Father's birthday. He would have been … 96, yes, today; & could have been 96, like other people one has known; but mercifully was not. His life would have entirely ended mine. What would have happened? No writing, no books; – inconceivable. I used to think of him & mother daily; but writing The Lighthouse, laid them in my mind. And now he comes back sometimes, but differently. (I believe this to be true – that I was obsessed by them both, unhealthily; & writing of them was a necessary act.) He comes back now more as a contemporary. I must read him some day. I wonder if I can feel again, I hear his voice, I know this by heart? (D, III. 208)
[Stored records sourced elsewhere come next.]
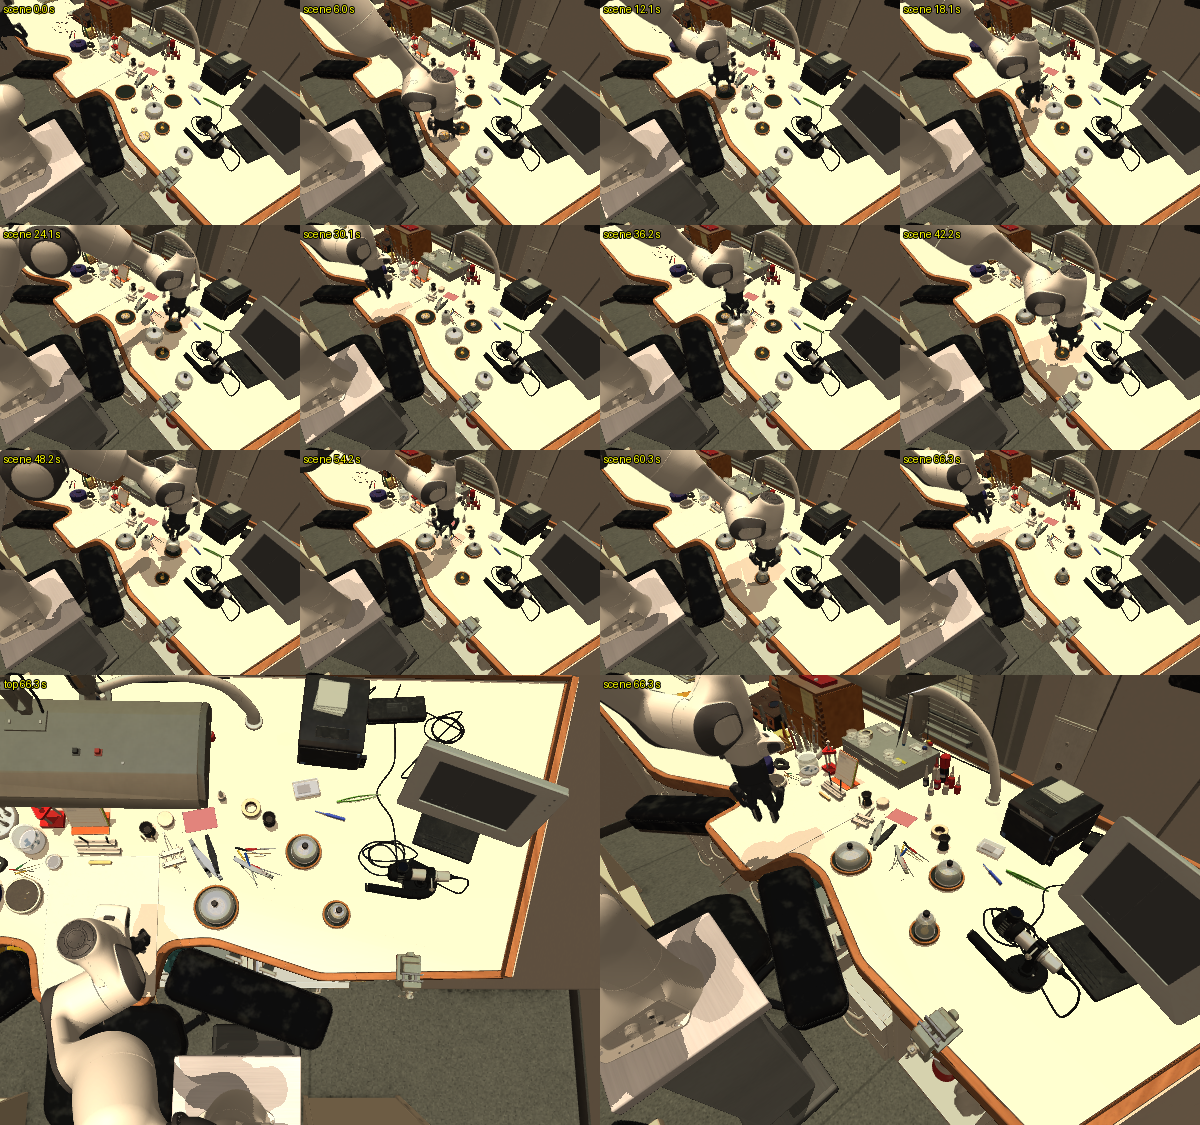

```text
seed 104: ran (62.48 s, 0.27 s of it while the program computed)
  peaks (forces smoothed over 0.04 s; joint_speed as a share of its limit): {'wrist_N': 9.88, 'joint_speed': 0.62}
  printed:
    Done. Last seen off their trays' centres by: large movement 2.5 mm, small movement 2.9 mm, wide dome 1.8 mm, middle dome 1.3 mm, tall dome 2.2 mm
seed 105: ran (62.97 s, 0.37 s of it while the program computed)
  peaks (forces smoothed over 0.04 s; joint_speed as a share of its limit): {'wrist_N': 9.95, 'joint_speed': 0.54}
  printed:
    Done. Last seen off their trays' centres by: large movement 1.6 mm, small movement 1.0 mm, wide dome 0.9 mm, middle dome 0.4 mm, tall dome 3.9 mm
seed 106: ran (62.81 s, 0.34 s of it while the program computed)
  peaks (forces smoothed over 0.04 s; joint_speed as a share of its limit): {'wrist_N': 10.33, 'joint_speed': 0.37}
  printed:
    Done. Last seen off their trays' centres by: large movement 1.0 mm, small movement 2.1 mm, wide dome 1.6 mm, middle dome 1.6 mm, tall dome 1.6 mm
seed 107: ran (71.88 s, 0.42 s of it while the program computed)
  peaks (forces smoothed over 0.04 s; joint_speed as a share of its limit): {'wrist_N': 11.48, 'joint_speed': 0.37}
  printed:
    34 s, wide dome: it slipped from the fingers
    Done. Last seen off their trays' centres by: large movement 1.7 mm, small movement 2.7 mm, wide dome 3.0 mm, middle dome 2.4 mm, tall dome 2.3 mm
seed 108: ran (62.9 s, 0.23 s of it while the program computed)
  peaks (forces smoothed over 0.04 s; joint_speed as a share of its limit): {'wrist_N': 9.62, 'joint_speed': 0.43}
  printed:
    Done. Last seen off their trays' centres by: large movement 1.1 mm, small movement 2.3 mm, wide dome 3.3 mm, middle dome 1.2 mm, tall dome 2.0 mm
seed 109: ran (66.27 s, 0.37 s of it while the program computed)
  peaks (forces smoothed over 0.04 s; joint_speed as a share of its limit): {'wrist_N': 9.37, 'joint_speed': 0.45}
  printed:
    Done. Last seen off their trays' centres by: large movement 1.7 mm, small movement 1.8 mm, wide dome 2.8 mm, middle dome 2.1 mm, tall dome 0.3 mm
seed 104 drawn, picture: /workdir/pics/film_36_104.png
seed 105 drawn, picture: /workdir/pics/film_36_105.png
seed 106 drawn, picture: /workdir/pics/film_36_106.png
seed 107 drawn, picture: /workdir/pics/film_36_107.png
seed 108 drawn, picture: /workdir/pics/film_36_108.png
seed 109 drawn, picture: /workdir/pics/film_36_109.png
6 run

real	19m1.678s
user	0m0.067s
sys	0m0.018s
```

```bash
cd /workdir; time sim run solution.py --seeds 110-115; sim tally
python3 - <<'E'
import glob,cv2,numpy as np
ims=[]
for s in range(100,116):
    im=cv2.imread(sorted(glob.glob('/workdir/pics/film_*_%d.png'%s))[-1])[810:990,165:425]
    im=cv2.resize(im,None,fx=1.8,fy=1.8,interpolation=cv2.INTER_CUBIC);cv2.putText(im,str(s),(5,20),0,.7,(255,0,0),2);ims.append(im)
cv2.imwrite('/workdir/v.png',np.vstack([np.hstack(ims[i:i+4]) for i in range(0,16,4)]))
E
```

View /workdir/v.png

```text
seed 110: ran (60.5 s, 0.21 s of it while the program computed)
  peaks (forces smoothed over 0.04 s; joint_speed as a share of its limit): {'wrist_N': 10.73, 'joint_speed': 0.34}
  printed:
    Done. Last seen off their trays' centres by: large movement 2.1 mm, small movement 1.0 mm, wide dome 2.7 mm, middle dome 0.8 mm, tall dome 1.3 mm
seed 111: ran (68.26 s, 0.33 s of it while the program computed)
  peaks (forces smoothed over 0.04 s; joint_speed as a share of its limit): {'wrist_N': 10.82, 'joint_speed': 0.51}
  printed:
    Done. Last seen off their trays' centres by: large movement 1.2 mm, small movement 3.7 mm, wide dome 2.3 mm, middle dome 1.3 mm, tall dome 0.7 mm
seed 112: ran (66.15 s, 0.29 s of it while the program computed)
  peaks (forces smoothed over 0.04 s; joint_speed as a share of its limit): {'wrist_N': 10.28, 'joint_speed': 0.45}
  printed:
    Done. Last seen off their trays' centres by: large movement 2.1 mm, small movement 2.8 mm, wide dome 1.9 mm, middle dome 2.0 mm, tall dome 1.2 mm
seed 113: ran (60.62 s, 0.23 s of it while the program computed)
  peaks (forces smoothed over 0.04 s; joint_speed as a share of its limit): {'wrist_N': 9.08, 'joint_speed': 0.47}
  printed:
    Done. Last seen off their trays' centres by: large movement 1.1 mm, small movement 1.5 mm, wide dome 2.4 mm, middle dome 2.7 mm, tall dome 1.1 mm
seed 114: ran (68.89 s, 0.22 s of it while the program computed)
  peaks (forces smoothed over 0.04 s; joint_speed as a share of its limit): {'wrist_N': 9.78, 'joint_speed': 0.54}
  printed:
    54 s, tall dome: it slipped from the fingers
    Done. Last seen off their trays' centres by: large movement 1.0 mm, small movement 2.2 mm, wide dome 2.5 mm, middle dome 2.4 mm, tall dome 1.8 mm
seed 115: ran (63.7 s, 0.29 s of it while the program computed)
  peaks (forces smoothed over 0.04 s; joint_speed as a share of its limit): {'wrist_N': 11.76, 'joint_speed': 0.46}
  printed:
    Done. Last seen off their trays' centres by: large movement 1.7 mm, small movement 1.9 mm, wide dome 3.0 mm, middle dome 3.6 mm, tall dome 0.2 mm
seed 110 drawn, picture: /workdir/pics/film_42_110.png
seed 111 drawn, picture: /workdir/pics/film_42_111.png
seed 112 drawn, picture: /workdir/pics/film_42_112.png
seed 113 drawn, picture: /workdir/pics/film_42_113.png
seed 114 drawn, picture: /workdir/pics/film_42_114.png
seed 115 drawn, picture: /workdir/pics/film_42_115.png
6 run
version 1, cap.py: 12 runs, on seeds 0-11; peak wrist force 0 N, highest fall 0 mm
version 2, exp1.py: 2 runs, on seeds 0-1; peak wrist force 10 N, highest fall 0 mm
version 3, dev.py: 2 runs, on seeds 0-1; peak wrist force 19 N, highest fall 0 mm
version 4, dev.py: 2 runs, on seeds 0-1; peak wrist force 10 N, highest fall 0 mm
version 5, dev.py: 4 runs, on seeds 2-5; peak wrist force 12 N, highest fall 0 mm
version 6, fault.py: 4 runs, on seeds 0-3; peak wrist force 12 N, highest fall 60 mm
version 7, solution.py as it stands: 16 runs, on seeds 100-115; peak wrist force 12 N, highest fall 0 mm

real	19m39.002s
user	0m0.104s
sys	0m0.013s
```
Woolf wrote these words in her diary entry for 28 November 1928, almost two years after To the Lighthouse was completed. She records that, retrospectively, she regarded the novel as a turning-point in her relationship with both her parents: by writing this heavily autobiographical novel and by translating her parents into the fictional characters of Mr and Mrs Ramsay, Woolf readjusted her relationship with her past. It is tempting to use this diary entry, as Fogel does, to read To the Lighthouse as a process by which Woolf overcame parental influences and took control of her own writing. However, the latter part of the passage suggests a different dynamic, for it articulates a process of loss and recovery: although Leslie Stephen's death had left Woolf free to write, her sense of freedom was compromised by an ‘unhealthy obsession’, a form of longing for him. The process of writing To the Lighthouse helped Woolf address this loss by enabling her to know her father (though not her mother) in a new way: as a writer.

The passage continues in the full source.